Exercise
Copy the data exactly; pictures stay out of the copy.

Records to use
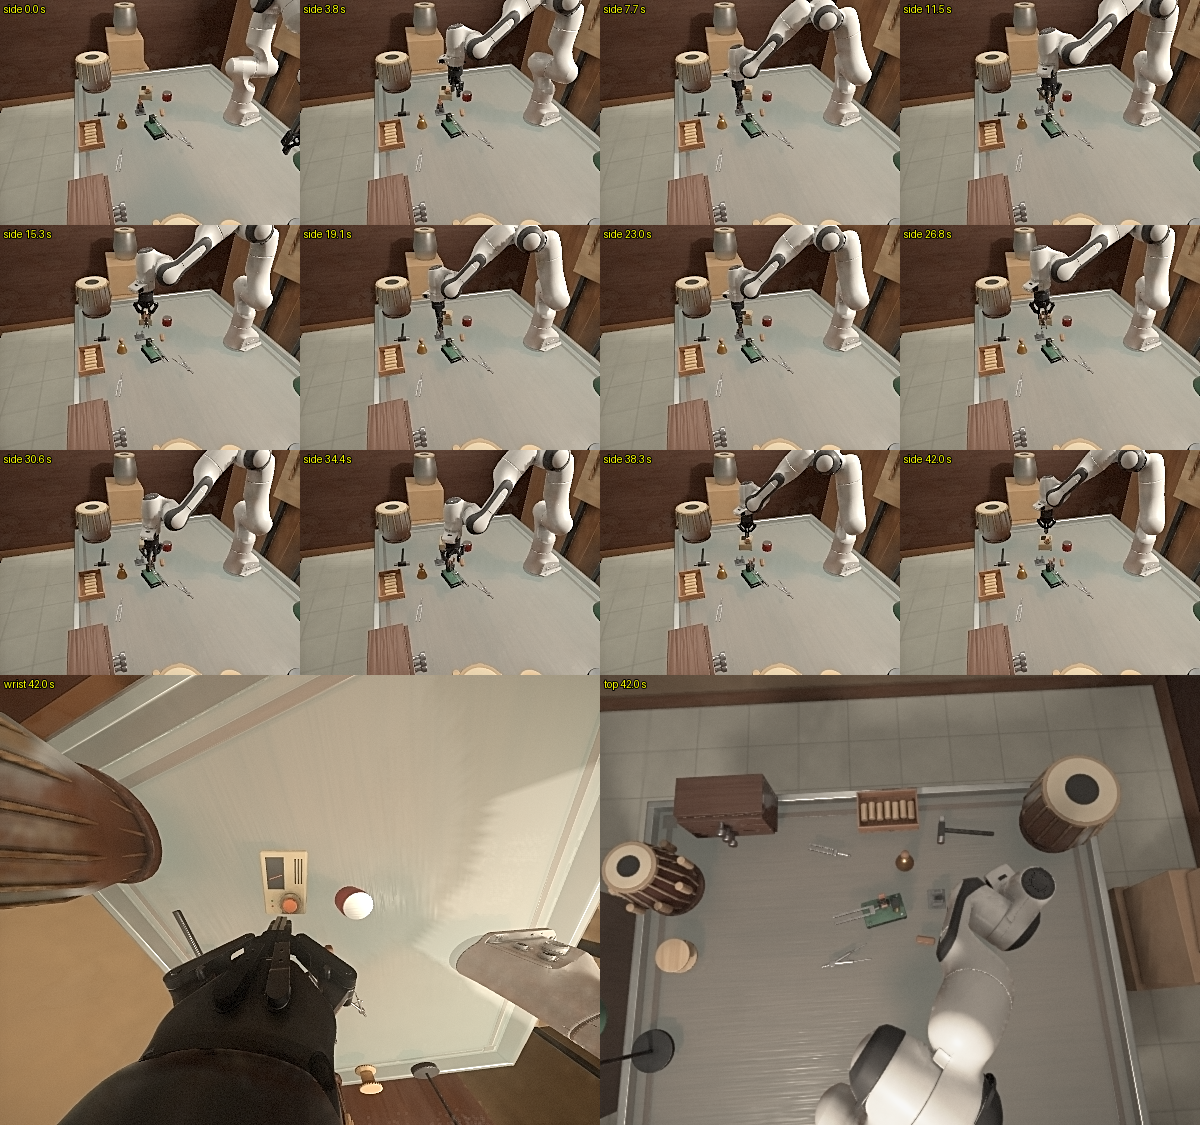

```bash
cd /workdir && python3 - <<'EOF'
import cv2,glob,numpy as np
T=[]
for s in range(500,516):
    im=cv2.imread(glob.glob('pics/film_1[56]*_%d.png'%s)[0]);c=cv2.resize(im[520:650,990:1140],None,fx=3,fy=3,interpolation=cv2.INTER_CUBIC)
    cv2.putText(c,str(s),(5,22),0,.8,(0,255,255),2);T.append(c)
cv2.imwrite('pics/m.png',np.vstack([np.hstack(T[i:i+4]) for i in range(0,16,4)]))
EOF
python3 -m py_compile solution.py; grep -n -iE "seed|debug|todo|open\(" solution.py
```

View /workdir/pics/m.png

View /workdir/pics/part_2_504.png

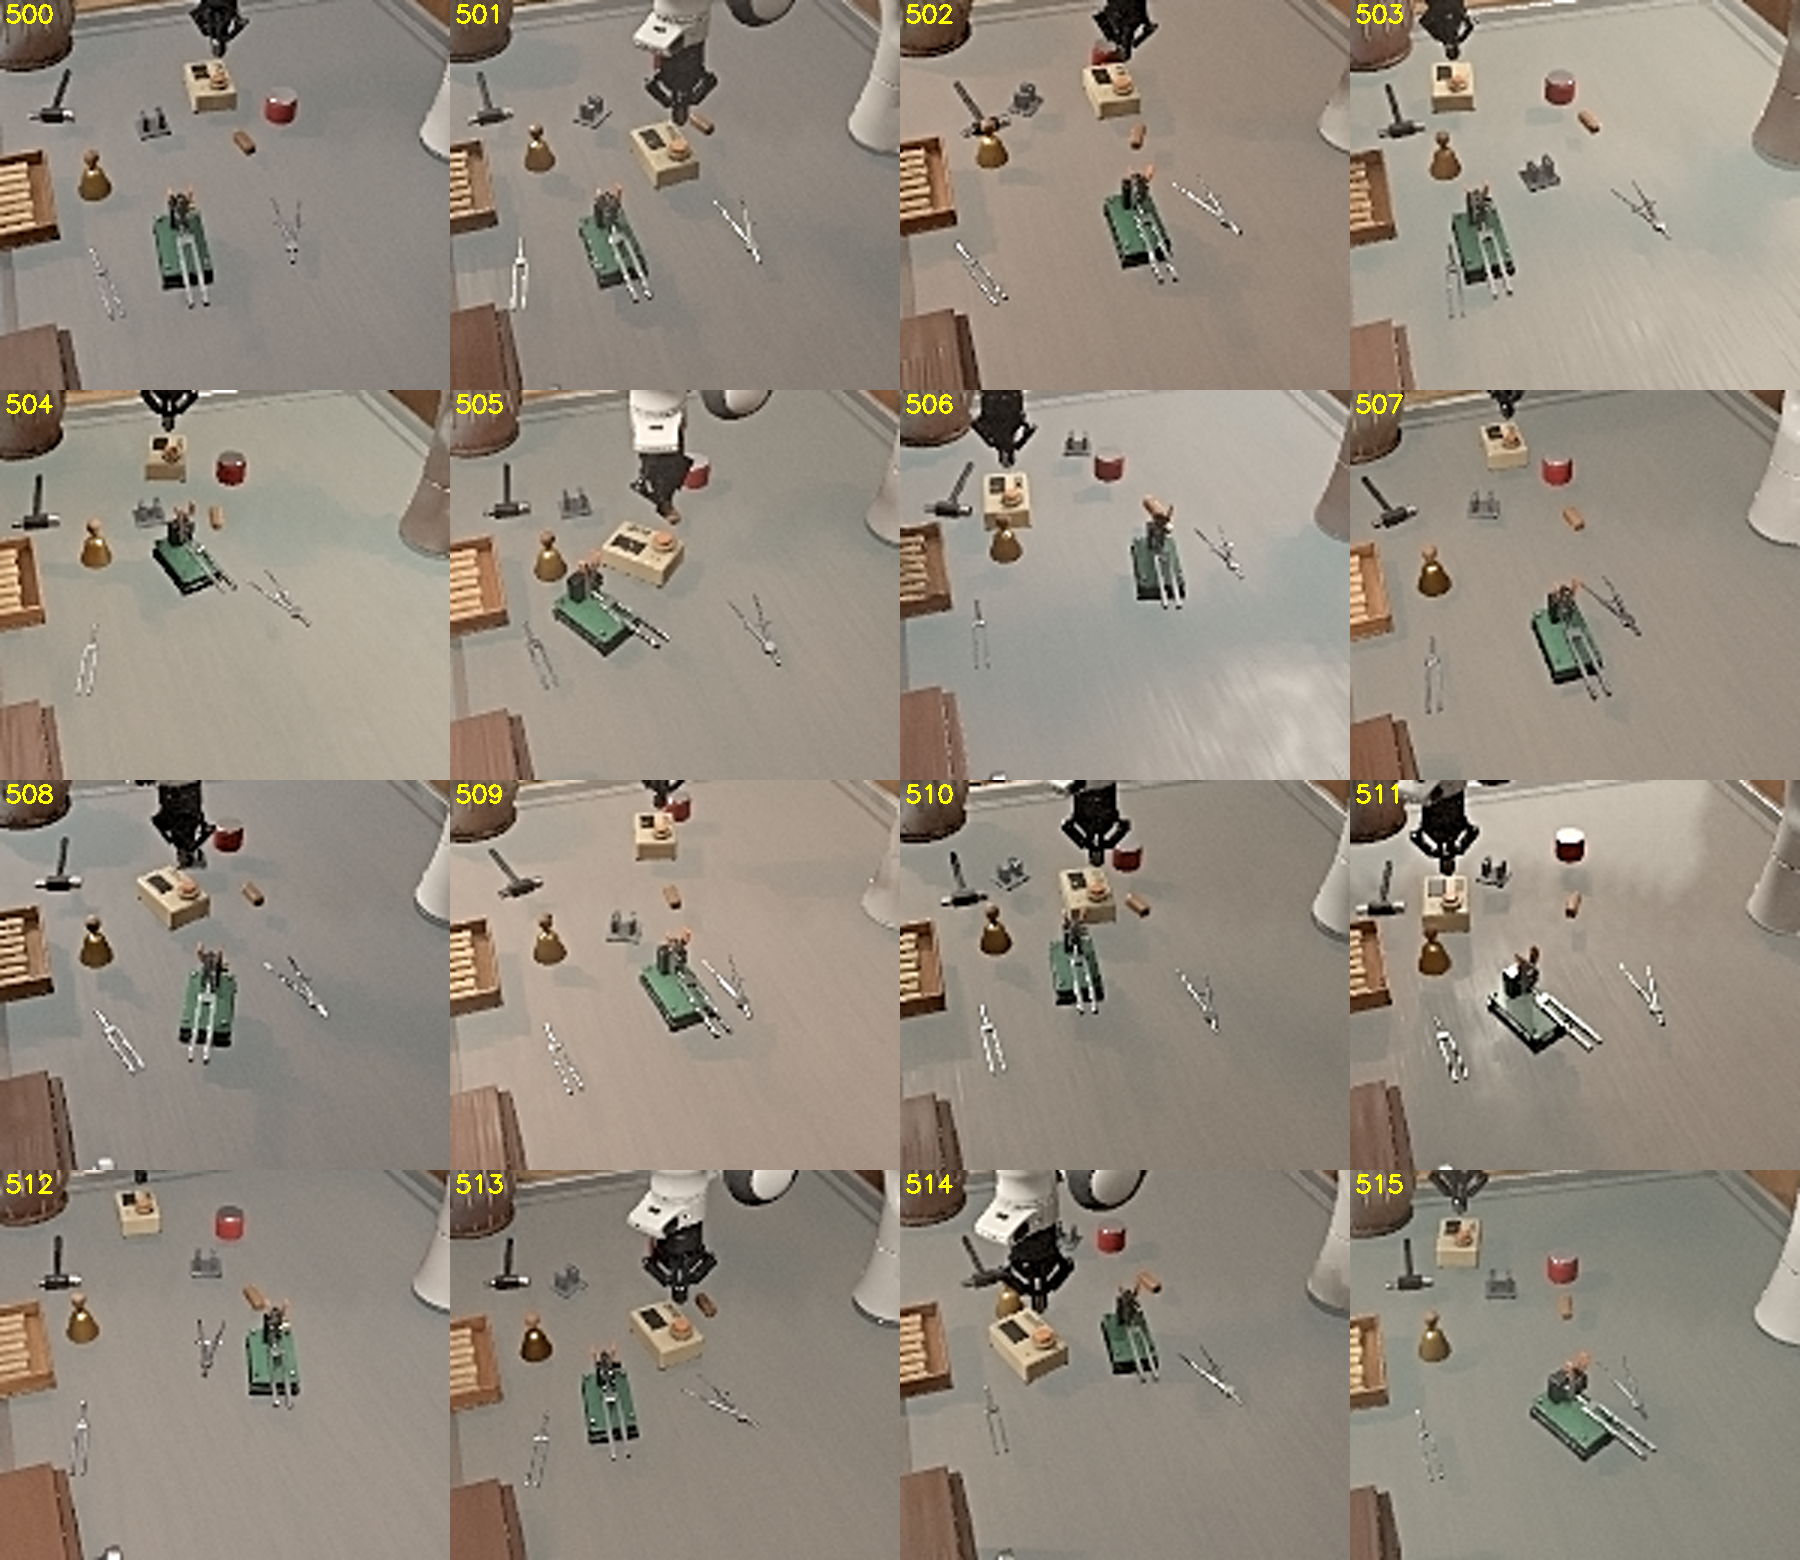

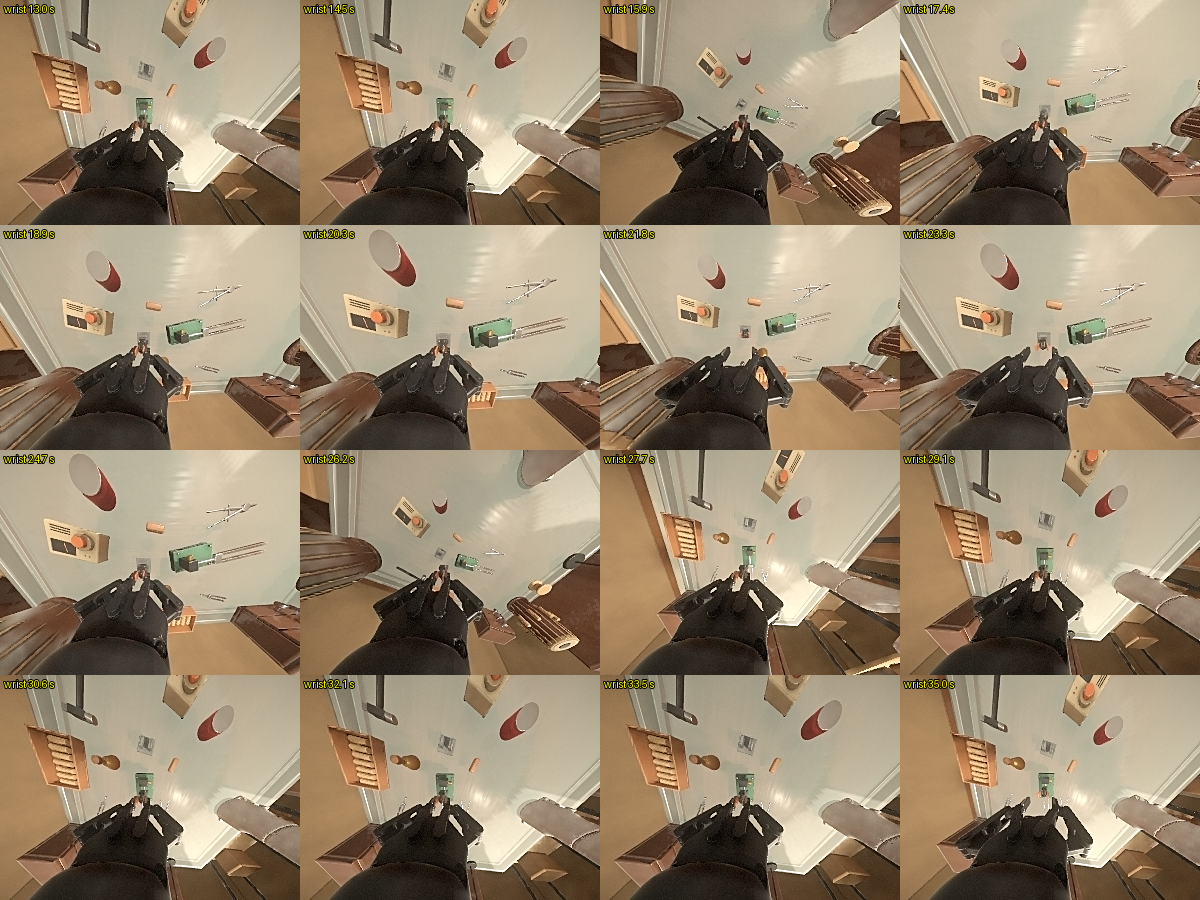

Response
```bash
cd /workdir && python3 - <<'EOF'
import cv2,glob,numpy as np
T=[]
for s in range(500,516):
    im=cv2.imread(glob.glob('pics/film_1[56]*_%d.png'%s)[0]);c=cv2.resize(im[520:650,990:1140],None,fx=3,fy=3,interpolation=cv2.INTER_CUBIC)
    cv2.putText(c,str(s),(5,22),0,.8,(0,255,255),2);T.append(c)
cv2.imwrite('pics/m.png',np.vstack([np.hstack(T[i:i+4]) for i in range(0,16,4)]))
EOF
python3 -m py_compile solution.py; grep -n -iE "seed|debug|todo|open\(" solution.py
```

View /workdir/pics/m.png

View /workdir/pics/part_2_504.png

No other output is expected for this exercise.